Far out! I just made a trip through Nashville and my three main things I do when i show up in some town to visit people is 1) go to the top of a tall building and take pictures 2) go on a boat tour and 3) visit used book stores and ask about bsp Bukowski. Well, I managed to get my hands on a Black Sparrow edition of Septuagenarian Stew, took my girlfriend and her nephew on a boat tour of the Cumberland (they even made a balloon hat for the kid and let him drive the pontoon). No tall buildings open to the public in Nashville.
Anyhow one of those book stores didn't have any Bukowski but in the DVD section where I often see if they have any Dog Whisperer I spotted what looked like a Tom Waits bootleg. Turns out to be a real deal re-edition of concert footage from a show he gave in 1978. Awesome stuff. His more recent shows seem cool in a way, but he seems to me to have become weird-for-the-sake-of-weird, a carnival of banging metal that turns my ears around. I dig Mule Variations, Cold Water is one of about 15 songs I ever learned to play badly on a guitar.

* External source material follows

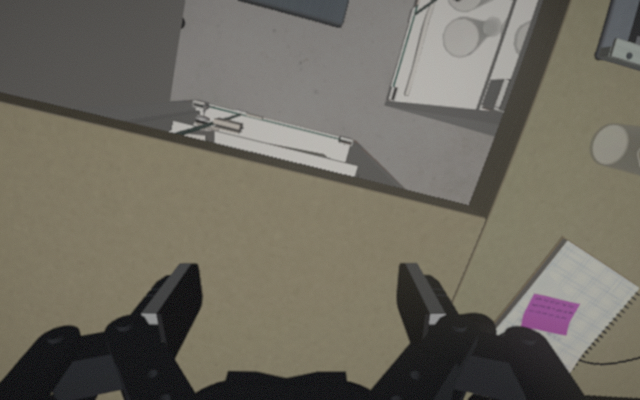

Long story still long grabbed this "Romeo Bleeding: Tom Waits live in Austin" dvd for 7.99. I'm not master pricer but I brought it up to the counter and asked the shopkeep lady if it was a bootleg or what and she said I hope not. Took it home and just popped it in the player and opened up the computer to see what it goes for on amazon and sure enough, the lowest price is 40 plus shipping. They put out the audio too, but it only seems to be available on vinyl.
Bottom line, anybody who is remotely into Tom Waits I can't imagine not digging this sound right here. Vinyl is on for $21 plus ship, dvd like i said is on for $40. Super stuff. As I type he slid from Romeo is Bleeding into Silent Night (yes, the Christmas song).
And David, the gas pumps are there on stage. He did his first piece, spoken word with muted trumpet accompany, sitting on a tire.
Is it an act, as some posters said? Sure, it's a performance but damn if the man don't feel it, too, and get to the heart of some things. When the man uses the words "red beans and rice" in a poem, it sounds like it was the meal that brought him back from the edge.